A proximidade da fronteira entre os dois países (96 Kms entre Maputo e N’Komati Port/Ressano Garcia), e as boas vias de comunicação rodoviária e ferroviária existentes, aliadas também às carreiras aéreas recíprocas, tornam muito fácil o trânsito de pessoas e de mercadorias entre ambos.
Ter filhos a estudar nos bons colégios sul-africanos, ir a consultas médicas a Johannesburg, ou, simplesmente, fazer compras aos fins de semana a Nelspruit, era prática comum entre a população branca mais bafejada da capital moçambicana, nos tempos antigos. Idênticos hábitos ressurgiram depois do restabelecimento das relações entre os dois países, nomeadamente após a ascensão ao poder político de Nelson Mandela e o seu partido ANC. A nova sociedade moçambicana, agora de esmagadora maioria negra, pratica e sustenta actualmente esses mesmos hábitos numa escala ainda maior dada a evolução dessa mesma sociedade e das muitas carências que continuam a existir em Moçambique.

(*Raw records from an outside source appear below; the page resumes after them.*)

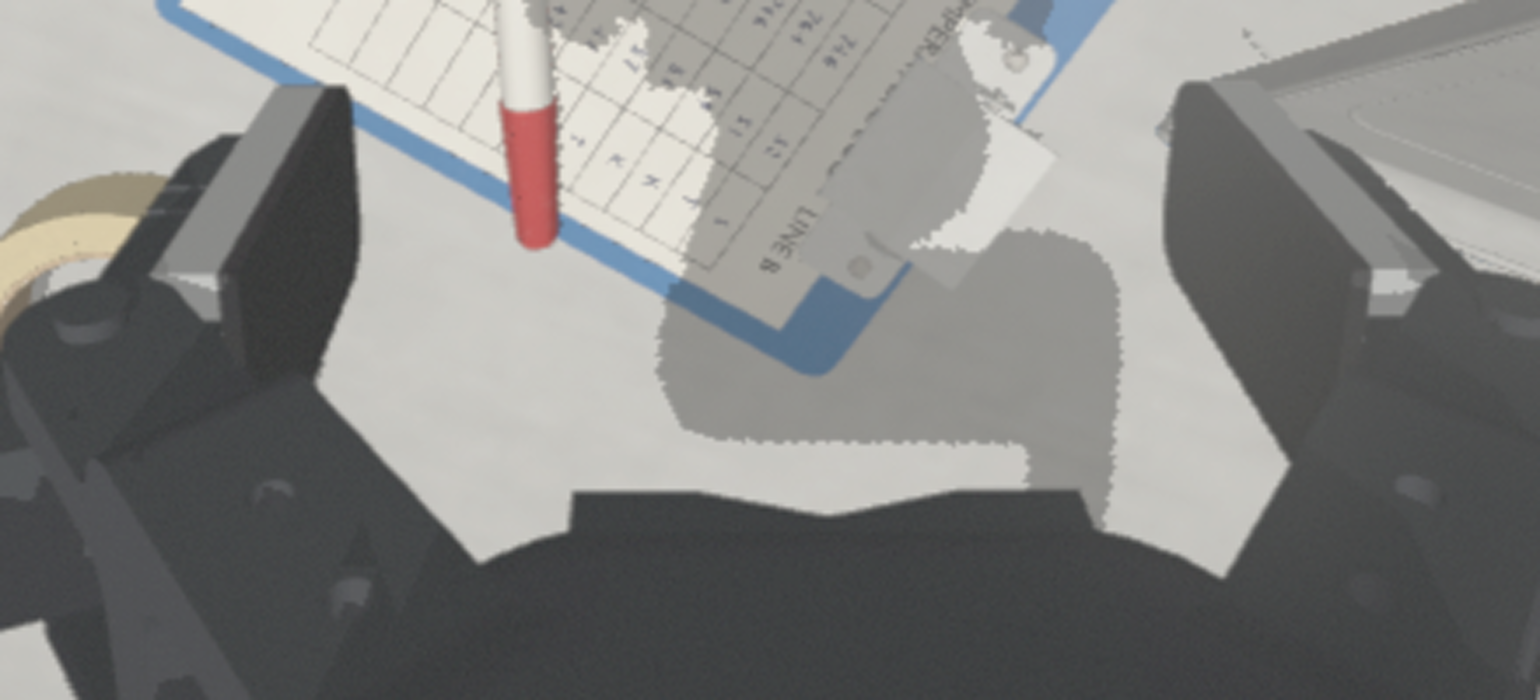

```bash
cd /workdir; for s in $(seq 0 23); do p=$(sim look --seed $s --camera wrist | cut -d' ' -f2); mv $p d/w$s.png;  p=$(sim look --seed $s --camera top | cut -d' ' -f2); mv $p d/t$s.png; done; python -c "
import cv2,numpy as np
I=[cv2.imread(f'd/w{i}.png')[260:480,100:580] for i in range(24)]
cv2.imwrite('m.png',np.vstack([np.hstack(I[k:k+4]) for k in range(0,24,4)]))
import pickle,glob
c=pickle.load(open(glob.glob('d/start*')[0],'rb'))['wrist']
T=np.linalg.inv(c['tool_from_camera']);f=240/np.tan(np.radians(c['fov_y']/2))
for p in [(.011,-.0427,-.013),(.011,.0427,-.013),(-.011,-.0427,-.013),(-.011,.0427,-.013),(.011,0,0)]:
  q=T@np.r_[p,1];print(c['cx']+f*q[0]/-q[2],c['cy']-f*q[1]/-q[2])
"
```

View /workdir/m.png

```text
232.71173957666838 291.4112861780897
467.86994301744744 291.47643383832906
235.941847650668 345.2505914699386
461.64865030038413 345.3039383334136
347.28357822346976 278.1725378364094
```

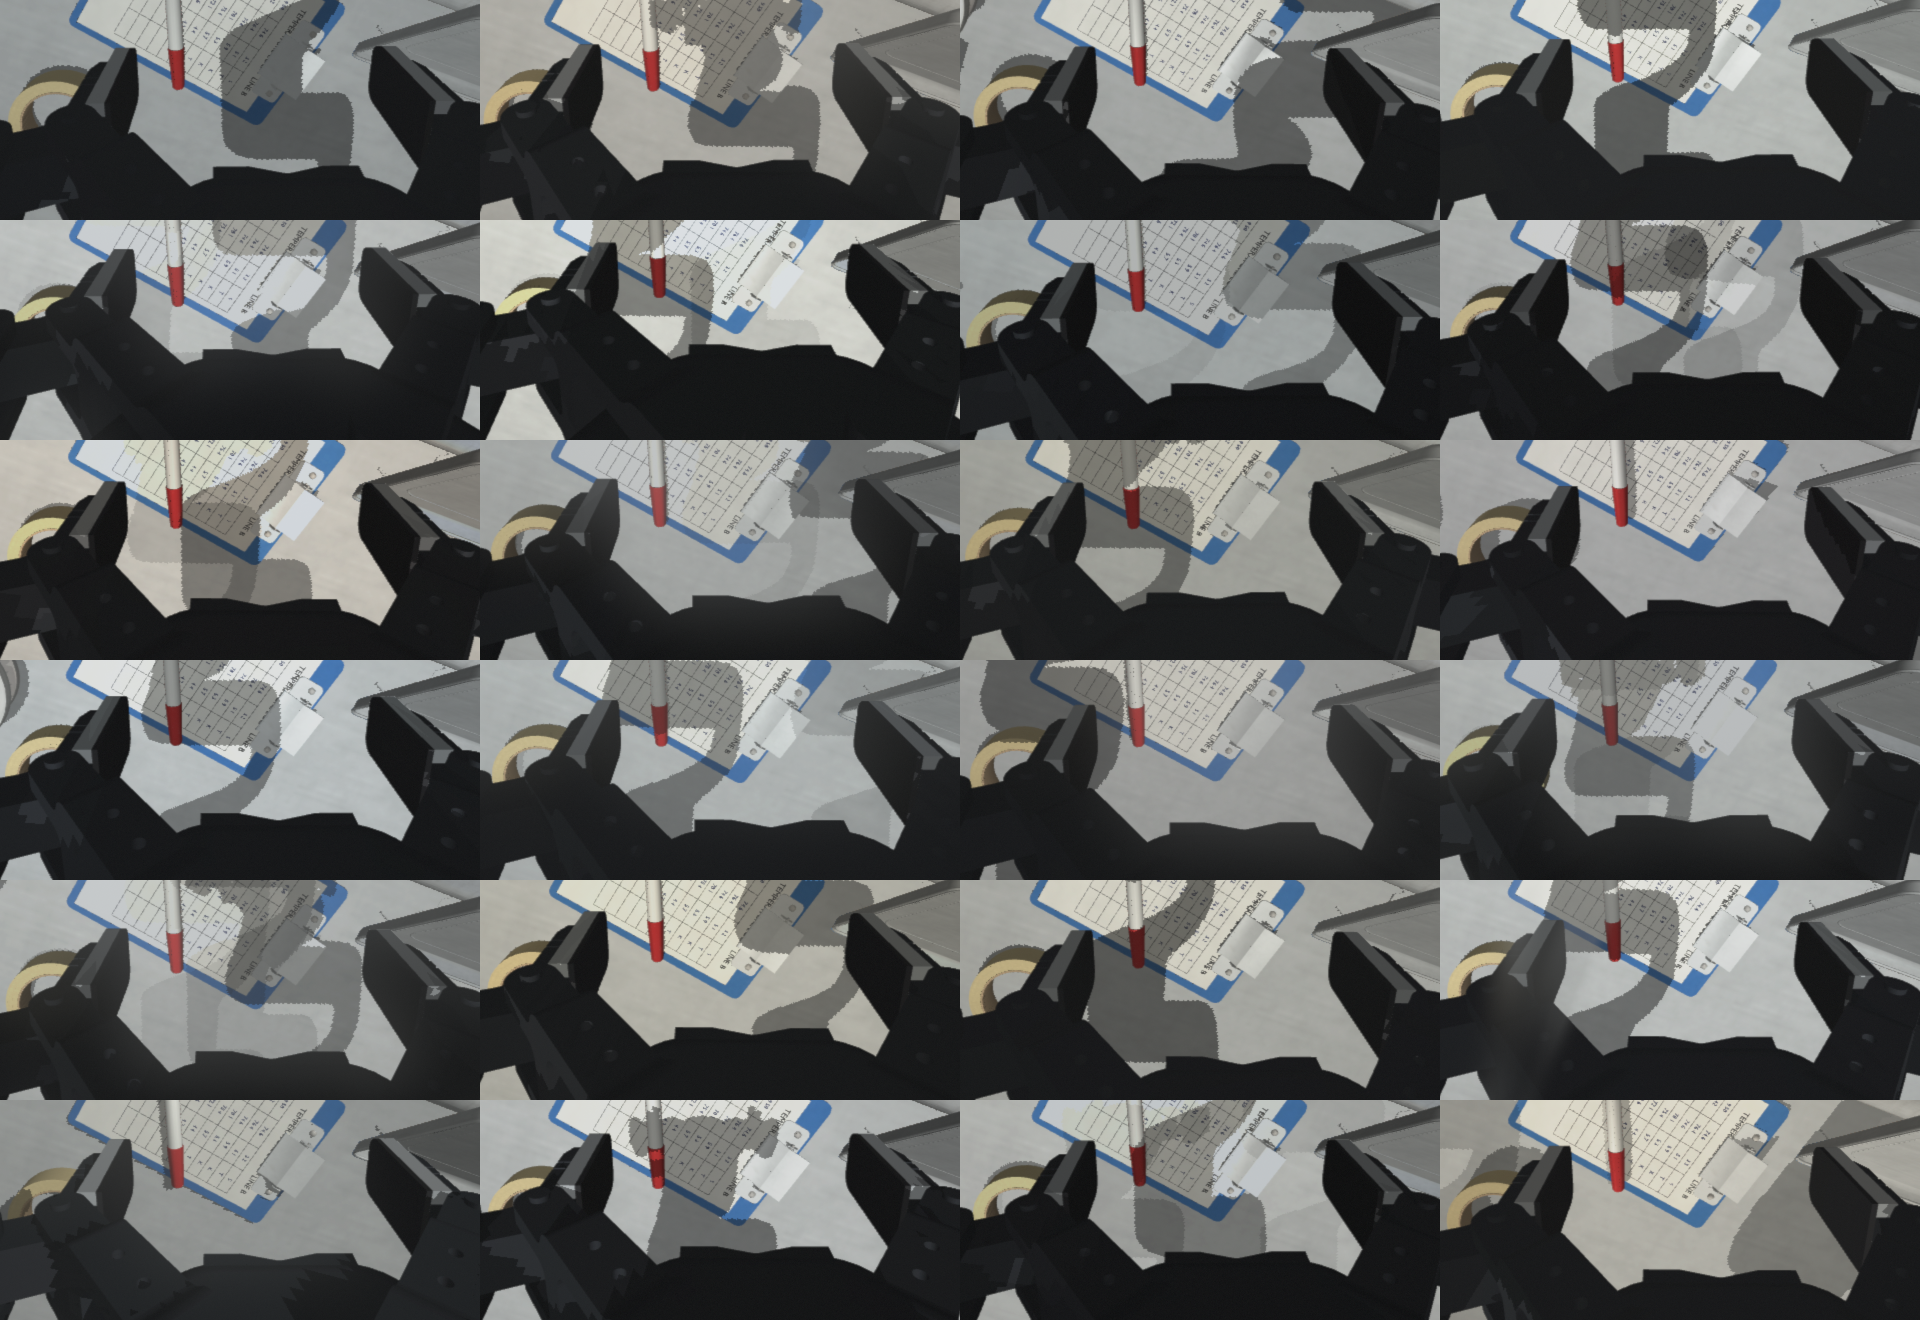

A nova auto-estrada, de recente construção, que liga Maputo à fronteira, tornou mais fácil a viagem de carro e o transporte de mercadorias, havendo inclusivamente várias carreiras de transportes públicos diárias que facilitam deslocações rápidas e económicas às várias cidades daquele país, incluindo Johannesburg e Durban.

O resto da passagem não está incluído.